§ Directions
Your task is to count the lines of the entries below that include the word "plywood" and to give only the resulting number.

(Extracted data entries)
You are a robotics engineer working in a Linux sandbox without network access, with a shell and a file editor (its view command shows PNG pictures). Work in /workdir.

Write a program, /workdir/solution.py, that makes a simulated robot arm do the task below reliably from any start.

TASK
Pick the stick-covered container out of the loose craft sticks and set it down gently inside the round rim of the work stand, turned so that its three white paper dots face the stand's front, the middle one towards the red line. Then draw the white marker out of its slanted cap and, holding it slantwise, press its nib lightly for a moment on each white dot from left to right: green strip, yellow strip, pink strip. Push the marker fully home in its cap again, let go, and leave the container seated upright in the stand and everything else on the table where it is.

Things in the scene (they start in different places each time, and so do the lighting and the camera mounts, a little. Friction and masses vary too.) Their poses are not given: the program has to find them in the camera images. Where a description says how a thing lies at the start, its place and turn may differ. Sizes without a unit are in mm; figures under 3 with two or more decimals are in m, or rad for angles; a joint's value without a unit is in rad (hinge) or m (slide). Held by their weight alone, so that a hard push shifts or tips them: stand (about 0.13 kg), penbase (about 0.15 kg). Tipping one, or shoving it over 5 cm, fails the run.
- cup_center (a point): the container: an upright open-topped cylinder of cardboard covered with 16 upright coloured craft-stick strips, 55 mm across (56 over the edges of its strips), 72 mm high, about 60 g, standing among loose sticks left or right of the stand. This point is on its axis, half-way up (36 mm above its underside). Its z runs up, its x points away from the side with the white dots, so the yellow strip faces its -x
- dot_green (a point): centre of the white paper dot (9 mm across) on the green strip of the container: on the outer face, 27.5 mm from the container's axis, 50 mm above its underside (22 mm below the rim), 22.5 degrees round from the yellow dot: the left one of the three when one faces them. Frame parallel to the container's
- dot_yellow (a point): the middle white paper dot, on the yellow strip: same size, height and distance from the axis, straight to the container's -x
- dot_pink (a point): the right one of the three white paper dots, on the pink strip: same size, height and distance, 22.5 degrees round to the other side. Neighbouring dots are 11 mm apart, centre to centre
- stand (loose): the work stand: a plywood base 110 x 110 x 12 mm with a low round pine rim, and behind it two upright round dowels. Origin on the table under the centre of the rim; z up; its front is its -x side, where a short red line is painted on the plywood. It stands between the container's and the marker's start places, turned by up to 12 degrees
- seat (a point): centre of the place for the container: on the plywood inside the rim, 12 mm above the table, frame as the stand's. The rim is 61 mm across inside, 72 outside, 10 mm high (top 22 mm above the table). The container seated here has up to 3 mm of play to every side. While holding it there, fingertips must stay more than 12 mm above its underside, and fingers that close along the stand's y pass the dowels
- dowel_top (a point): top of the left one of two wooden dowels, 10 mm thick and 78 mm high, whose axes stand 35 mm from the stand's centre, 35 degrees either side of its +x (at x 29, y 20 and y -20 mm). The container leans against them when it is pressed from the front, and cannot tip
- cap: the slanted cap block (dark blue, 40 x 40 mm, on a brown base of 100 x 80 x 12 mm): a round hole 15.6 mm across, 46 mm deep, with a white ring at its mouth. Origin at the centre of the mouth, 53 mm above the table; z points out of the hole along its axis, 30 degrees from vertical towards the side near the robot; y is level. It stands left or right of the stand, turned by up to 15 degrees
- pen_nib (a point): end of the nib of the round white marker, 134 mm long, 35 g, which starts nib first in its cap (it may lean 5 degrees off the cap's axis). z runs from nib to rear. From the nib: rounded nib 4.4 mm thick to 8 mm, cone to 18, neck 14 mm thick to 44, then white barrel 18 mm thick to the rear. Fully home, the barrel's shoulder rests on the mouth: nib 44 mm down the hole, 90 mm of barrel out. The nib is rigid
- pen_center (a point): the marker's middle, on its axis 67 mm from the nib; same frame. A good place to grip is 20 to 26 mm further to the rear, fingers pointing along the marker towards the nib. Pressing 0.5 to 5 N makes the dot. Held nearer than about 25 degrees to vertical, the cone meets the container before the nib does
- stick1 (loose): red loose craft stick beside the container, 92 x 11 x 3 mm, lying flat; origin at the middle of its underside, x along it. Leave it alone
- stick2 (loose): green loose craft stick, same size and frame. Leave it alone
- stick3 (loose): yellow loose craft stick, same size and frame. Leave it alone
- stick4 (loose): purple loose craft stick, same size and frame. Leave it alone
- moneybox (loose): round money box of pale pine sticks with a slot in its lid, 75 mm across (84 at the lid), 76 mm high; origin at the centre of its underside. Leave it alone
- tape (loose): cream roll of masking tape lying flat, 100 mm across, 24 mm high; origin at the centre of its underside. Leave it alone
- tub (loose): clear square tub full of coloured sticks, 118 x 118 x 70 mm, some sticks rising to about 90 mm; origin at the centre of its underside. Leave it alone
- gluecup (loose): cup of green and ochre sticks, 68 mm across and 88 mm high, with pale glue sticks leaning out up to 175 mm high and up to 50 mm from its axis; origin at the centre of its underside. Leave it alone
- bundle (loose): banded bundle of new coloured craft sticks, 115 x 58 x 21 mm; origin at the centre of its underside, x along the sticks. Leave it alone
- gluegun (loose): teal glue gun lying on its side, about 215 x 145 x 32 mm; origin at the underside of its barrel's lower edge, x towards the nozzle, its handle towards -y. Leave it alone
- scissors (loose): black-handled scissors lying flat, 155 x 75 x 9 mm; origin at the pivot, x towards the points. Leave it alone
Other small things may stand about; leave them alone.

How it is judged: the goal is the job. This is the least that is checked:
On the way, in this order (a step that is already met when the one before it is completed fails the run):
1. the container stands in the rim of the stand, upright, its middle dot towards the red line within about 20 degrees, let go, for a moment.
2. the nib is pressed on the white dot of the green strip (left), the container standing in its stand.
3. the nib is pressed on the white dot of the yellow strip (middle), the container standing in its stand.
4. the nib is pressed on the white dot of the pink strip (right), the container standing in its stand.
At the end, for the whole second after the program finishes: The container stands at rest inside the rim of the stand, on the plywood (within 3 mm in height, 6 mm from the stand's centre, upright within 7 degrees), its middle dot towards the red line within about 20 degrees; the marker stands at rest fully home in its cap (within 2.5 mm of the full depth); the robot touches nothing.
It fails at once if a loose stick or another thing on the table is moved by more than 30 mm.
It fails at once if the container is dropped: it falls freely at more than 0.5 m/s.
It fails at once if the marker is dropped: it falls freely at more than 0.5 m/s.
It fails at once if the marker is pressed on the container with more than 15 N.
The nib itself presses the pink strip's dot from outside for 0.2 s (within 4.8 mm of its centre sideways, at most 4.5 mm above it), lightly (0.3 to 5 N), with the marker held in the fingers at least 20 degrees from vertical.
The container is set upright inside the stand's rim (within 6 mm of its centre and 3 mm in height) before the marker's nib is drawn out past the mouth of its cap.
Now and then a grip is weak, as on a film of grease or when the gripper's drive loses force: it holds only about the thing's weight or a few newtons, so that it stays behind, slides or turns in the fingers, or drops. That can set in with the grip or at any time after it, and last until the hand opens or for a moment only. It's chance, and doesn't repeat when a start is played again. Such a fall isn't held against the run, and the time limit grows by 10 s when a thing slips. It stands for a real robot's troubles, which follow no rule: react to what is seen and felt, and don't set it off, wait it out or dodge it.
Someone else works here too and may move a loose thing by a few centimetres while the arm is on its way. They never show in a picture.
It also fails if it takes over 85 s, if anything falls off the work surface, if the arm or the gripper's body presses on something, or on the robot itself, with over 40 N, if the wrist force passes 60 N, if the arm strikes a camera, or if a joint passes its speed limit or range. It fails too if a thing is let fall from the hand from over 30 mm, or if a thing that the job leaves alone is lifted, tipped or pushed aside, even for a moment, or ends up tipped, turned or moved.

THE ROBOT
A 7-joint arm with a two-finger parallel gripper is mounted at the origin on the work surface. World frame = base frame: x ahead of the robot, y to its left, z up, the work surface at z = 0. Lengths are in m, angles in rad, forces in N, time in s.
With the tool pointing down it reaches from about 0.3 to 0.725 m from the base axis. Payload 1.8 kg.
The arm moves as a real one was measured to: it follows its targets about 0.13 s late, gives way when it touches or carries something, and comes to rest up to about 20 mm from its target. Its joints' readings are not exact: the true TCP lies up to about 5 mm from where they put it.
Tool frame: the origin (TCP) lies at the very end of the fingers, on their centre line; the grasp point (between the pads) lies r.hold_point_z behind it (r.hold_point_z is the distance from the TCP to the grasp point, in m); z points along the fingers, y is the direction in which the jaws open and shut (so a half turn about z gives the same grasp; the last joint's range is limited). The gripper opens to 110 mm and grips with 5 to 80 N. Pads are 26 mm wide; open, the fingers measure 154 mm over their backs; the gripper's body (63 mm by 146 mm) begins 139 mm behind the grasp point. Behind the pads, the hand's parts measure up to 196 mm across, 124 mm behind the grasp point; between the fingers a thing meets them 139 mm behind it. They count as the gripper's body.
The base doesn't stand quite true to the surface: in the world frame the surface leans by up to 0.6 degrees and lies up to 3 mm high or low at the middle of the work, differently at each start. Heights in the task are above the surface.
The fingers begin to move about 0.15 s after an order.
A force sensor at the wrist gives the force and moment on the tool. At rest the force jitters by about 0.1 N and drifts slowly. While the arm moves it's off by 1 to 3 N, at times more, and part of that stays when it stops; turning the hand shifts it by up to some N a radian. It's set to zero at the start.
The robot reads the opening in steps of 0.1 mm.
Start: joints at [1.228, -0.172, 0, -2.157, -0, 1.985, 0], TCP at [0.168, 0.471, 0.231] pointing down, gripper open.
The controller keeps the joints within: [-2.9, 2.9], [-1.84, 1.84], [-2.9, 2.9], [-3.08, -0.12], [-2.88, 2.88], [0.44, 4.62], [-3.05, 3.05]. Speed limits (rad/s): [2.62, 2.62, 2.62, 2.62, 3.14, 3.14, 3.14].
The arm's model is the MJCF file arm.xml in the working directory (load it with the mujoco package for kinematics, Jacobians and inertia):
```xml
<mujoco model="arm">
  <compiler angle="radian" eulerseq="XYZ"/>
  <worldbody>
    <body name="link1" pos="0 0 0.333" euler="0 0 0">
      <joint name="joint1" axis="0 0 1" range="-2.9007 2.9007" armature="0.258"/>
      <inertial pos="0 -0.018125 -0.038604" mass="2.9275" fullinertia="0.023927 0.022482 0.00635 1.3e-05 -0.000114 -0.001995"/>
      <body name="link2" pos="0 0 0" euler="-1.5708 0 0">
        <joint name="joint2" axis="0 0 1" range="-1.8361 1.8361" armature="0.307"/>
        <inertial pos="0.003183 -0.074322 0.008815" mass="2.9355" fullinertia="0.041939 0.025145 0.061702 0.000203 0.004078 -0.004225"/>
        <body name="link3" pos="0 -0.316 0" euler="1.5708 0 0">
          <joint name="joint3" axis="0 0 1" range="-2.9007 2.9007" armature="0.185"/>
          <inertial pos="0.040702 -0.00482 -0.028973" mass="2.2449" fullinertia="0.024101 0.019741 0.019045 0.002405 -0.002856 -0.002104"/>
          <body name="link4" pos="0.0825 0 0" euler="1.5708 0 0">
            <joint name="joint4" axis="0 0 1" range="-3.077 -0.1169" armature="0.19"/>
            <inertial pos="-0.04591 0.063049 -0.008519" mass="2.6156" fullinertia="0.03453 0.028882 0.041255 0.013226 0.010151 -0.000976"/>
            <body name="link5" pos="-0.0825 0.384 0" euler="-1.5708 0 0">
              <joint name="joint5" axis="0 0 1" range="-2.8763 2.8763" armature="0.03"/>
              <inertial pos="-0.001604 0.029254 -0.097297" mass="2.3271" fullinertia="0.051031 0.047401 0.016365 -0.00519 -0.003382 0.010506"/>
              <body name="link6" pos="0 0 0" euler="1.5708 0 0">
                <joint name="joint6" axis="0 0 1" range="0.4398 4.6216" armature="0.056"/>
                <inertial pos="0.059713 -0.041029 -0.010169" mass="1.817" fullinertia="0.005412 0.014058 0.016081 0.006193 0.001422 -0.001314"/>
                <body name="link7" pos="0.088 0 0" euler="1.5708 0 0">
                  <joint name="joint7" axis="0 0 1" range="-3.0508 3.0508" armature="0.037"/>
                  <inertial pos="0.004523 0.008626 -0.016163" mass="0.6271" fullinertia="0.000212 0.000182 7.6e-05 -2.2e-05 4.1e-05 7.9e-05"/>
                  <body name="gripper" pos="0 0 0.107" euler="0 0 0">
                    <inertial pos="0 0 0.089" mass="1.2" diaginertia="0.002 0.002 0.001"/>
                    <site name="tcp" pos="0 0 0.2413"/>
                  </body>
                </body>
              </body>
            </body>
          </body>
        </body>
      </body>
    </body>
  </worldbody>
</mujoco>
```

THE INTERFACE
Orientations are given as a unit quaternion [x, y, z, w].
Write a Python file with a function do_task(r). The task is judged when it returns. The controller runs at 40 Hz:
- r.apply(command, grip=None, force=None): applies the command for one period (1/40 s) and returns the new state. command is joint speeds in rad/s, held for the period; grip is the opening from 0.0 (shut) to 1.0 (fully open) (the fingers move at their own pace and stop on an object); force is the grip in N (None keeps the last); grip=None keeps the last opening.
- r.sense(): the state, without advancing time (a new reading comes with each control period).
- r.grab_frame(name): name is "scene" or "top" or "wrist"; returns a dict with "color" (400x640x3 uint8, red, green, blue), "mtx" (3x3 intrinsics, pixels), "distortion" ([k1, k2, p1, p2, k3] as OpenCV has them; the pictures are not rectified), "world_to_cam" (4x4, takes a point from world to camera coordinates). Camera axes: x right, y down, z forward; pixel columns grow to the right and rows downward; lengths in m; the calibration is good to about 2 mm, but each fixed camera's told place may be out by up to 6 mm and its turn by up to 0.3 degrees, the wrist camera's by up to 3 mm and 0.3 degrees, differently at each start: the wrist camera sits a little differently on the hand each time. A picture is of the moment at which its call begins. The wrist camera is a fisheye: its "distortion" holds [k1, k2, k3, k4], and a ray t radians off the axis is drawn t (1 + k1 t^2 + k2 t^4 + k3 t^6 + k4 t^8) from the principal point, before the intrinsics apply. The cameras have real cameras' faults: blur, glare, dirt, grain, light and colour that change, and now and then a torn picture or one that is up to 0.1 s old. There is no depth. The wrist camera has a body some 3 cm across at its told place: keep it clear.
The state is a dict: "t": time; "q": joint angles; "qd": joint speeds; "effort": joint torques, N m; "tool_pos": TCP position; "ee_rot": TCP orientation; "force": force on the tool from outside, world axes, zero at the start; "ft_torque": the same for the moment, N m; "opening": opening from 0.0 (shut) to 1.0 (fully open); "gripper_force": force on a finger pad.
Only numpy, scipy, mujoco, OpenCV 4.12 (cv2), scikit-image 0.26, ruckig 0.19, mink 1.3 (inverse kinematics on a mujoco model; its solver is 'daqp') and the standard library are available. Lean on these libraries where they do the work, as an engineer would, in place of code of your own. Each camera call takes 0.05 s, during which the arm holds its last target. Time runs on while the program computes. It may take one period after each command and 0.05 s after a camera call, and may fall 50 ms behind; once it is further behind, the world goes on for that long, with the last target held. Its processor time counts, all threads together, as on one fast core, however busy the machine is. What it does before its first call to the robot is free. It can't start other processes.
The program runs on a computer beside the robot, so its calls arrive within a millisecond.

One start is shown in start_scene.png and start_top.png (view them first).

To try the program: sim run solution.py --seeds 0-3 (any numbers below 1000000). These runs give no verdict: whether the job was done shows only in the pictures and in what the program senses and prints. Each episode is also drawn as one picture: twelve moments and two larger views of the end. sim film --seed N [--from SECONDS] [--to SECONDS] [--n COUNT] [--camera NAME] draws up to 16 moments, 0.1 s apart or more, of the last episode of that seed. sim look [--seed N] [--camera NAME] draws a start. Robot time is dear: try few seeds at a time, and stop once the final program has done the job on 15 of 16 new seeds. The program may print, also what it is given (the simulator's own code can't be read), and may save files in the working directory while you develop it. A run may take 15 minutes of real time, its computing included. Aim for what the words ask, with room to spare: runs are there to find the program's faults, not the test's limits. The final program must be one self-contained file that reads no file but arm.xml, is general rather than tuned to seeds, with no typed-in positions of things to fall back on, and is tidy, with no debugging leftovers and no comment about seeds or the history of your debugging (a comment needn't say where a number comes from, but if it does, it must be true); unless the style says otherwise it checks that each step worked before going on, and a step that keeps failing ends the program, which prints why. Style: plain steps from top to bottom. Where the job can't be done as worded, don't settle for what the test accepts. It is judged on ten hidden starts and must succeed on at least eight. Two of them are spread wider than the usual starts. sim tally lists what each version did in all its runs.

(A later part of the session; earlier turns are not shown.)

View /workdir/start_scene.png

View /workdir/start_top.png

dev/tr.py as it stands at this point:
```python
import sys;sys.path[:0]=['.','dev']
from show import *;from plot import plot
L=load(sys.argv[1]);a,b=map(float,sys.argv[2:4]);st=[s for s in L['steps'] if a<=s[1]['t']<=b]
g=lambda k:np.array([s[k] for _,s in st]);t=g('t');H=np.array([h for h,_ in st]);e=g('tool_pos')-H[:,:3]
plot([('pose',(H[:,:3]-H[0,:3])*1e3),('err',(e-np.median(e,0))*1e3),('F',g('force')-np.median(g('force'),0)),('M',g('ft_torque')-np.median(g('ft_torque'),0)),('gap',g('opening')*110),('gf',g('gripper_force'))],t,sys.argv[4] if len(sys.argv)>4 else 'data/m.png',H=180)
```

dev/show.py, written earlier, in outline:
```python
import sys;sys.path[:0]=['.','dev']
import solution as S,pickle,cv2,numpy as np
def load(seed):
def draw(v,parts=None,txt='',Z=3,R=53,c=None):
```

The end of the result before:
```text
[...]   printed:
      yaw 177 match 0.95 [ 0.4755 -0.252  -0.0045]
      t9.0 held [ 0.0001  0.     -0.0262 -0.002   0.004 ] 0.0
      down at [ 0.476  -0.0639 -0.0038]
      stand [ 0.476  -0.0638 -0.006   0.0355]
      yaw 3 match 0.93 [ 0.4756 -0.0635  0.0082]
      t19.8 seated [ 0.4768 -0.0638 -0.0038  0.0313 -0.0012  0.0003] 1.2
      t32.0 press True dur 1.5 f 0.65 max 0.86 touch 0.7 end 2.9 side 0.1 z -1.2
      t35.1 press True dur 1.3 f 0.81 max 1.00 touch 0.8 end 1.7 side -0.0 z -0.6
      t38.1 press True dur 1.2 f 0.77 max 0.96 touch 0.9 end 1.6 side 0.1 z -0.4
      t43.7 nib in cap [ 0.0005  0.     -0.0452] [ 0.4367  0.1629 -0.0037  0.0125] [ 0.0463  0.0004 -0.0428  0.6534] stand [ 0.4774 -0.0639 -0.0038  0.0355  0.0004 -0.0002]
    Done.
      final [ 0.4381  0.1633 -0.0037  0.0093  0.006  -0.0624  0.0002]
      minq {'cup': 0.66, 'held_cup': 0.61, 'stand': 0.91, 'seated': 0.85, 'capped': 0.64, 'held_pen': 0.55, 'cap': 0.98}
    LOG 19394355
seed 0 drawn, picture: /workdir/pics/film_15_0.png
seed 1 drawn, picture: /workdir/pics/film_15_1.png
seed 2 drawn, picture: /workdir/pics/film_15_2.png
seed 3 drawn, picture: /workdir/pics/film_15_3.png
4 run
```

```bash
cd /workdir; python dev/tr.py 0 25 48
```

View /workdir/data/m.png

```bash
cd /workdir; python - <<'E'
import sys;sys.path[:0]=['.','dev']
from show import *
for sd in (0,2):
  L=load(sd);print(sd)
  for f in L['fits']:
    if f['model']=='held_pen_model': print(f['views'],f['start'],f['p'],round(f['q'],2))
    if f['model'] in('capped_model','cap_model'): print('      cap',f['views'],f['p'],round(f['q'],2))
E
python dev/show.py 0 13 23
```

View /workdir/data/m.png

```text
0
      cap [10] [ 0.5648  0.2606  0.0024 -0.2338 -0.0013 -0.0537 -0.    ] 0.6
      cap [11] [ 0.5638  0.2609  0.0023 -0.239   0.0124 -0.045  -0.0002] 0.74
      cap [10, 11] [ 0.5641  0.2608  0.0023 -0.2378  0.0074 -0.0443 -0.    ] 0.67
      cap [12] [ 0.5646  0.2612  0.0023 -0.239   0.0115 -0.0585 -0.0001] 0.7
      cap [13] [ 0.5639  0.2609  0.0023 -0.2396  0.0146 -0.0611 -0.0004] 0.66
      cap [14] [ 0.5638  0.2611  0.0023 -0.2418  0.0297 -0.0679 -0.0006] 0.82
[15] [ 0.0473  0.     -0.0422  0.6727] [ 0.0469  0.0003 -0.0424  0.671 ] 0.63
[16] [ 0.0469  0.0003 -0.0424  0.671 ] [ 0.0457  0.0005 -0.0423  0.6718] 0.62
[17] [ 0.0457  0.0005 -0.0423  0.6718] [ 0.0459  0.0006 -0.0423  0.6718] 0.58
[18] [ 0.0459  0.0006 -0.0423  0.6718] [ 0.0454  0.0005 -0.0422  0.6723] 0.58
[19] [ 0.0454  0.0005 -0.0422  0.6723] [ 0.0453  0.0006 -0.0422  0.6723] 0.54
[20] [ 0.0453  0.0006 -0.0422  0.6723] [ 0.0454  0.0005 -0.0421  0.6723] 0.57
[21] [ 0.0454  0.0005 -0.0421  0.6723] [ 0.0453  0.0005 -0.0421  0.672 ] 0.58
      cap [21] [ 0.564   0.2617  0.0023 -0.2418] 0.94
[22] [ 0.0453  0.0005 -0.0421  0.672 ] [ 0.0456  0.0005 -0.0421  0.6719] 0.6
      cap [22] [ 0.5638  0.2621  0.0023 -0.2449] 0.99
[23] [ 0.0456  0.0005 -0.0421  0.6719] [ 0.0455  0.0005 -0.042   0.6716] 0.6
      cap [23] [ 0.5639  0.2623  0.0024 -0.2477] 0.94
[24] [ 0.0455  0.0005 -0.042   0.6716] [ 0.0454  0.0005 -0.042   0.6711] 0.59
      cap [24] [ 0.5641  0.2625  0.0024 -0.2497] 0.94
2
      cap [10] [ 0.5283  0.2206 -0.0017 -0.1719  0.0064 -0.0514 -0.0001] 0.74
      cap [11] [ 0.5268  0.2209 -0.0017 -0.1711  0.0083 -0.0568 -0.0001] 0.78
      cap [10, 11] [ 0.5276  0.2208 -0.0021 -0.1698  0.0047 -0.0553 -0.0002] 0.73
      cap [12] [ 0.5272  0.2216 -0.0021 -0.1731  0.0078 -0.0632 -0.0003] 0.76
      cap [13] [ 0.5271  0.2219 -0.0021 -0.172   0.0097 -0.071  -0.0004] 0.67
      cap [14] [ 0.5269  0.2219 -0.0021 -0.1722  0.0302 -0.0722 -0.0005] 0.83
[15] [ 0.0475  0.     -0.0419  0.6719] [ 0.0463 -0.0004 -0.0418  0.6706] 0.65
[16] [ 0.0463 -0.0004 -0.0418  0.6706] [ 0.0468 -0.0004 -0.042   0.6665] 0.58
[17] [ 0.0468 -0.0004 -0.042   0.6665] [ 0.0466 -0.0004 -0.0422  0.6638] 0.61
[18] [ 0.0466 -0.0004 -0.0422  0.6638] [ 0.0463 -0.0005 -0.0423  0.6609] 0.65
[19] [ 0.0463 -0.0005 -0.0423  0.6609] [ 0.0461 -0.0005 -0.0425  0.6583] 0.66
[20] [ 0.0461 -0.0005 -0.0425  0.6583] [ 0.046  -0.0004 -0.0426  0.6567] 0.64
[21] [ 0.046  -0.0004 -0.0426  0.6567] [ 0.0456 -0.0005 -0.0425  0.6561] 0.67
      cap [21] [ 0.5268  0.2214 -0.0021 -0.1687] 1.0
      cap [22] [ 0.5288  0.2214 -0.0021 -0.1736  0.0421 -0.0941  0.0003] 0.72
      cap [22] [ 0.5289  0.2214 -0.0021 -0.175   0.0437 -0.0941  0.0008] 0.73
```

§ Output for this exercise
3